Cann, a Curtis graduate, will teach private lessons as well as coach chamber music, and hopes her role will be even more expansive.

Pianist Michelle Cann
Pianist Michelle CannRead moreJiyang Chen

The Curtis Institute of Music has created a position in honor of Eleanor Sokoloff, the legendary piano professor who taught at the school for more than eight decades, and the school has named Philadelphia pianist Michelle Cann to fill the spot.

The 2013 Curtis graduate takes up the inaugural Eleanor Sokoloff chair in piano studies with duties she expects to begin in the new year. Sokoloff died in July at age 106.

Cann will teach private lessons as well as coach chamber music, and said Tuesday that she hopes her role will be even more expansive. Nothing is set, but she envisions making mentorship connections between Curtis students and young musicians in the city.

She also hopes to broaden the career-soloist mind-set with which some students enter Curtis.
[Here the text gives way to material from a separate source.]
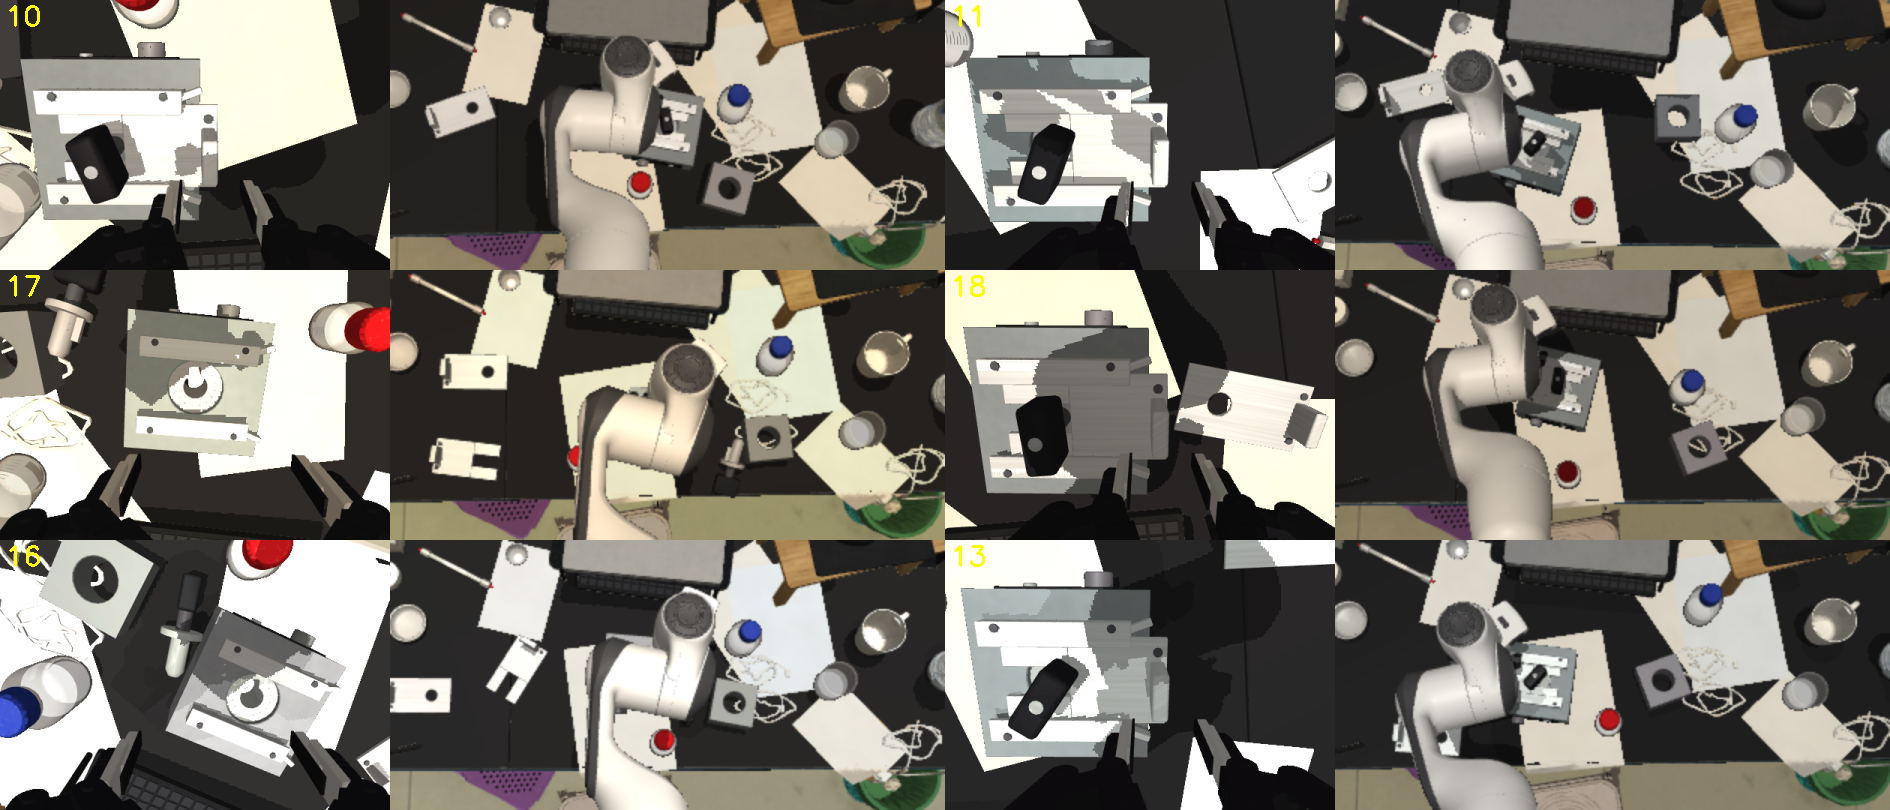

“The world is really changing, and I think it’s extremely important to be more than great pianists who sit in the practice room for hours to win a competition and get a solo career,” said Cann. “That’s not to say that that work isn’t important, but we are at a point for every conservatory to take it much farther than that. It’s important for Curtis students to be much more well-rounded.”

Cann, 33, has performed with the Florida Orchestra and the New Jersey Symphony Orchestra, and in early 2021 is slated as soloist with the Philadelphia Orchestra in its first performance of Florence Price’s Concerto in One Movement. She holds two degrees in piano performance from the Cleveland Institute of Music. At Curtis, she studied with Robert McDonald, who remains on the piano faculty.

Curtis, in October, also named pianist Yefim Bronfman to its faculty.

Eleanor Sokoloff taught at Curtis for 84 years, and frequently spoke about the hurdles facing female pianists in what has been a male-dominated field. The chair newly named in her honor is intended to be held in perpetuity “only by an exceptionally gifted and forward-thinking female pianist,” according to Curtis’ announcement, and was created with support from Curtis piano alumnus William A. Horn and the Sokoloff family.